Location
- 736 West Hwy 80 Waldron, Scott County, Arkansas 72958 United States
- Coordinates: 34°53′39″N 94°05′51″W﻿ / ﻿34.89417°N 94.09750°W

Information
- Type: Public secondary
- Motto: Our Community. Our Children. Our Commitment.
- Established: c. 1886
- School district: Waldron School District
- NCES District ID: 0513680
- CEEB code: 042565
- NCES School ID: 051368001122
- Principal: Josh Atchley
- Teaching staff: 47.56 (on FTE basis)
- Grades: 9–12
- Enrollment: 399 (2023-2024)
- Student to teacher ratio: 8.39
- Campus type: Rural
- Colors: Orange and black
- Song: Waldron Alma Mater
- Fight song: Waldron Fight Song
- Athletics conference: 4A Region 4 (2024–present)
- Sports: Football, Golf, cross country, basketball, competitive cheer, baseball, softball, swimming, athletics
- Mascot: Bulldog
- Team name: Waldron Bulldogs
- Accreditation: Arkansas Department of Education
- Yearbook: The Bulldog
- Feeder schools: Waldron Middle School (grades 6–8)
- Affiliations: Arkansas Activities Association
- Website: www.waldronschools.org/apps/pages/index.jsp?uREC_ID=1522649&type=d&pREC_ID=1658829

= Waldron High School (Arkansas) =

Waldron High School is a comprehensive public secondary school located in Waldron, Arkansas, United States. The school educates more than 450 students annually in grades nine through twelve. Waldron is the larger of two public high schools in Scott County and is the sole high school administered by the Waldron School District.

== Academics ==
The assumed course of study for students is to complete the Smart Core curriculum developed by the Arkansas Department of Education (ADE), which requires students complete at least 22 units for graduation. Students complete regular (core and career focus) courses and exams and may select Advanced Placement classes and exams with opportunities for college credit via AP exam. The school is accredited by the ADE and receives Title I federal funding. As of June 23, 2012, accreditation is under advisement with AdvancED.

== Athletics ==
The Waldron High School mascot is the Bulldog with the school colors of orange and black.

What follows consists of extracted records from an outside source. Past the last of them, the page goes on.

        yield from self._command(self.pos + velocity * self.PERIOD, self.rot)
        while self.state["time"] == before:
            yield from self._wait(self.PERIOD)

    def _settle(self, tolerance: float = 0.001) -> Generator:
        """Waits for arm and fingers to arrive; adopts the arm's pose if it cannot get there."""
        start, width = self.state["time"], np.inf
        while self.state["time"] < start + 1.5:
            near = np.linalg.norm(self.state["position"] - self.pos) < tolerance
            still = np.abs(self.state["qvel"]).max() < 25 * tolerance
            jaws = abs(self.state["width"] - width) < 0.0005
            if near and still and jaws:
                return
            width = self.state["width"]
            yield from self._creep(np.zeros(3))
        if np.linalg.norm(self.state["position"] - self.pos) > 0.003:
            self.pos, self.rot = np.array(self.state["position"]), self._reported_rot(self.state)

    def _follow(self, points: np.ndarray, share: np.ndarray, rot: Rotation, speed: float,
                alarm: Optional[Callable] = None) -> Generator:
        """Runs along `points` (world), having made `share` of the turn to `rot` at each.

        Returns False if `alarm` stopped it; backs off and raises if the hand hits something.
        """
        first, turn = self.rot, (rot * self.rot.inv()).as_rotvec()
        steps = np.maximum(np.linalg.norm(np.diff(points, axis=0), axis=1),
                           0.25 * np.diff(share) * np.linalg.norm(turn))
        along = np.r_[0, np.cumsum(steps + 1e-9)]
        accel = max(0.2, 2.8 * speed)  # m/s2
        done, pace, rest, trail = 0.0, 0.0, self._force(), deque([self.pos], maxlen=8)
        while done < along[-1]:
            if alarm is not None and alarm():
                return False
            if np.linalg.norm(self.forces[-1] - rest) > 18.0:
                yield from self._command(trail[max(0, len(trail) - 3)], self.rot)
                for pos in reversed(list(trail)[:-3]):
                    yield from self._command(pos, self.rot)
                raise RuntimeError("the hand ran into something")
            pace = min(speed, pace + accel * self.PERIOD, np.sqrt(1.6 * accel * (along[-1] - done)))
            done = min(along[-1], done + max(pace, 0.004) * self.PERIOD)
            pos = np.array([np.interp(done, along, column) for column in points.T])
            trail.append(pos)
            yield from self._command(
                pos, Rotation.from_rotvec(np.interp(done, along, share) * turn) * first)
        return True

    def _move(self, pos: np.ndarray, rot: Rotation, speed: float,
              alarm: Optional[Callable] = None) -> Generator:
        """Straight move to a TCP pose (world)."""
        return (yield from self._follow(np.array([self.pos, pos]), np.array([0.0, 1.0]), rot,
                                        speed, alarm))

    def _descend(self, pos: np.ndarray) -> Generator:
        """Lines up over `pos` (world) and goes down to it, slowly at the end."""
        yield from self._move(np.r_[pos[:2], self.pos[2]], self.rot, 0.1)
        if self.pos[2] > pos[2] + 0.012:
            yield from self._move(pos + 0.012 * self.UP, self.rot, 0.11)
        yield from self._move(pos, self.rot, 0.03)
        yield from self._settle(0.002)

For the 2012–14 seasons, the Waldron Bulldogs participate in the 4A Classification within the 4A Region 7 Conference. Competition is primarily sanctioned by the Arkansas Activities Association with student-athletes competing in football, volleyball, golf (boys/girls), cross country (boys/girls), basketball (boys/girls), competitive cheer, baseball, softball, and track and field (boys/girls).

- Track and field: The girls track and field teams have won two state championships (1974, 1978).